By Liam Reilly, CNN

(CNN) — The New York Times on Thursday announced that it will license content from across its newsroom to train Amazon AI models.

Under the multi-year deal, Amazon’s AI services like Alexa will be able to use Times content, including from NYT Cooking and sports website The Athletic, to produce summaries and short excerpts in real time. The Jeff Bezos-owned company will use decades’ worth of the Gray Lady’s content to train its AI models.

“The collaboration will make The New York Times’s original content more accessible to customers across Amazon products and services, including direct links to Times products, and underscores the companies’ shared commitment to serving customers with global news and perspectives within Amazon’s AI products,” the Times said in a statement.

The deal is “consistent with our long-held principle that high-quality journalism is worth paying for,” The New York Times Company’s CEO Meredith Kopit Levien said in an internal memo obtained by CNN. “It aligns with our deliberate approach to ensuring that our work is valued appropriately, whether through commercial deals or through the enforcement of our intellectual property rights.”

Amazon consumers will be provided direct links to Times products “whenever it makes sense,” a Times spokesperson told CNN. The deal is designed to ensure that when Times articles are used, they’re correctly attributed and presented in a way that maintains the paper’s journalistic integrity, the spokesperson said.

“We believe this appro?ach helps address concerns about potential misrepresentation while making quality journalism more accessible in emerging AI experiences,” the spokesperson said.

While the agreement to use content is new, the deal expands an existing relationship in which the Times has used Amazon Music to host its podcasts. The Times remains open to working with other companies, the spokesperson said, so long as they provide fair value in exchange for the paper’s content and respect the Gray Lady’s reporting through the full scope of AI uses.

The Times declined to provide a dollar figure attached to the deal.

Licensing deals are viewed by many as a viable recourse as AI companies continue to train chatbots using copyrighted data while pulling in profits. Since chatbots are designed to provide users with in-app answers, making them less likely to click through to publishers’ websites and exacerbating traffic woes, the deals afford news publishers a cut of AI profits.

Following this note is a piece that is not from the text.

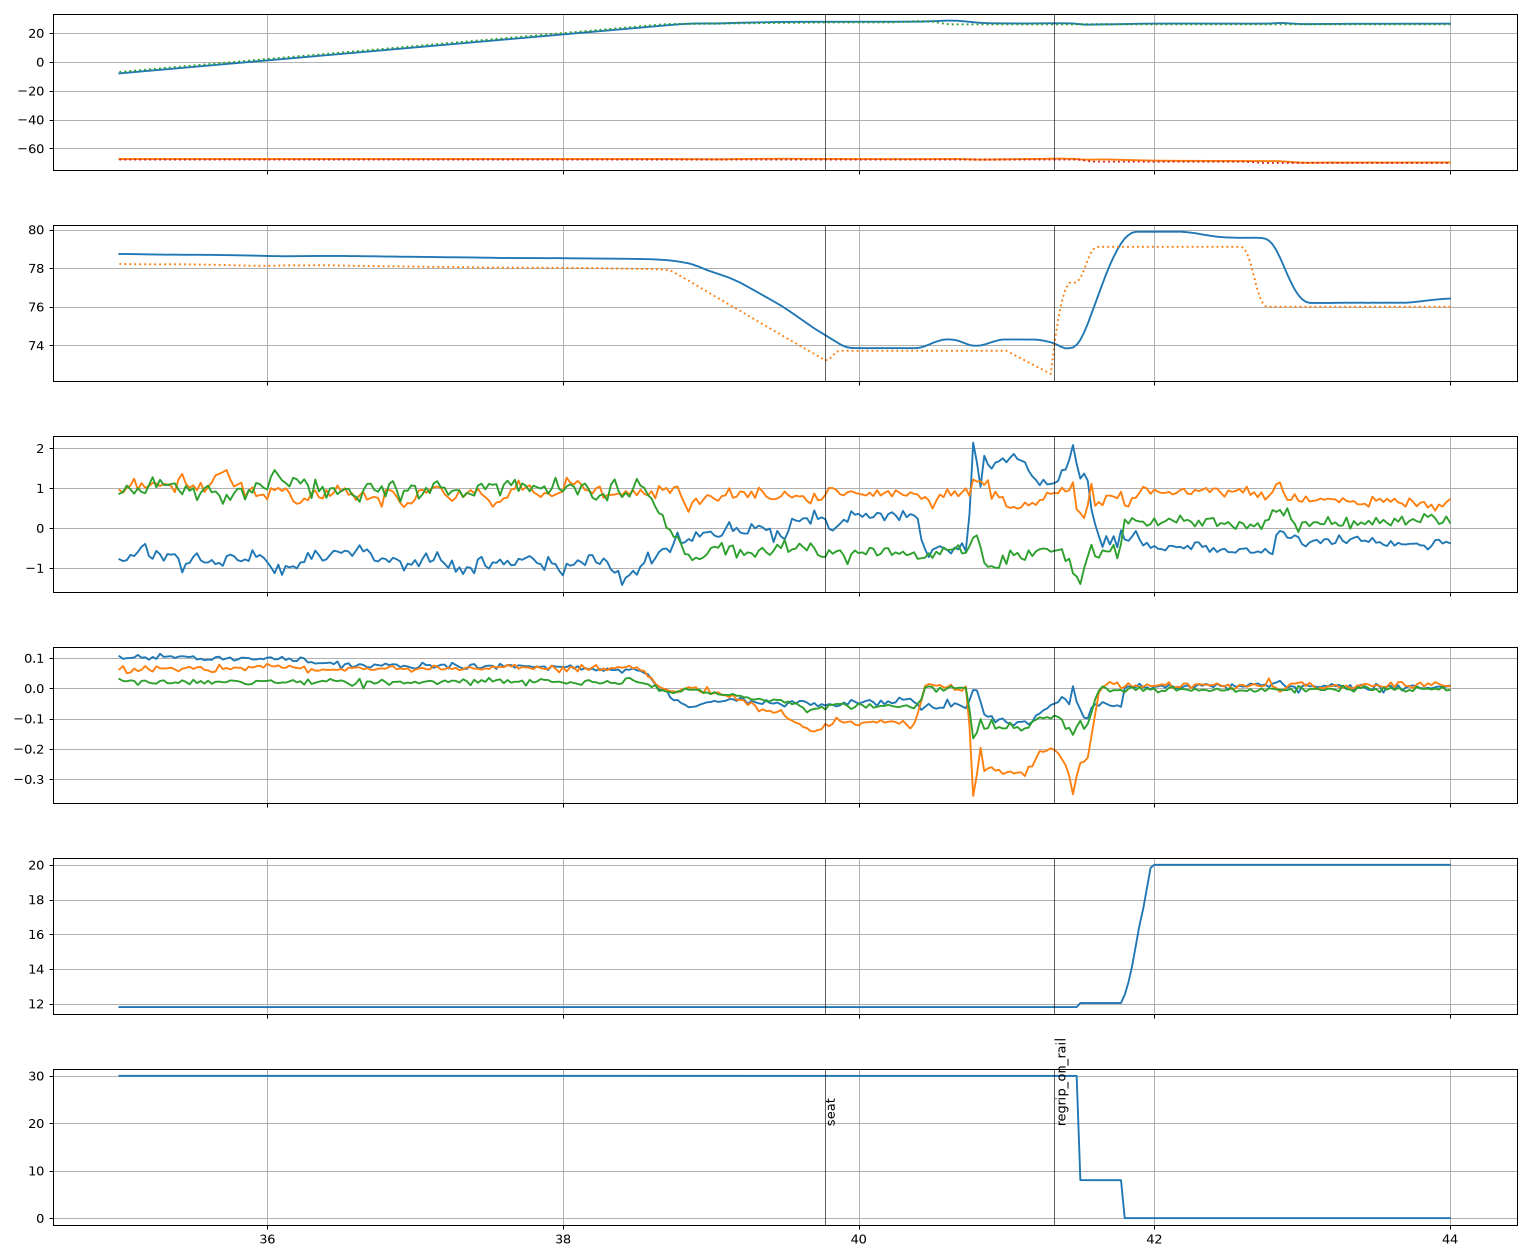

The move is a departure from the Times’ previous position toward AI chatbots. In December 2023, the Times sued OpenAI and Microsoft, accusing the pair of having illegally scraped millions of articles to train ChatGPT and other AI services. And the Times is not alone in accusing chatbots of intellectual theft: Ziff Davis in April sued OpenAI, similarly accusing the company of copyright infringement; and eight Alden Global Capital-owned publications sued OpenAI and Microsoft in April 2024 with similar complaints.

The Times isn’t the only company to do business with an AI company while engaged in a legal fight with another chatbot maker. While the Rupert Murdoch-owned Dow Jones and New York Post sued Perplexity AI in October for illegally copying content, News Corp in May 2024 signed a years-long deal with OpenAI to license content from the media giant’s companies, which include The Wall Street Journal, the New York Post and Barron’s.

Still, not all news publishers have been so resistant. The Washington Post, Guardian Media Group, Agence France-Presse, the Associated Press, Axios, Reuters, Hearst and the Financial Times are just a few news organizations that have inked deals with AI companies to license their content.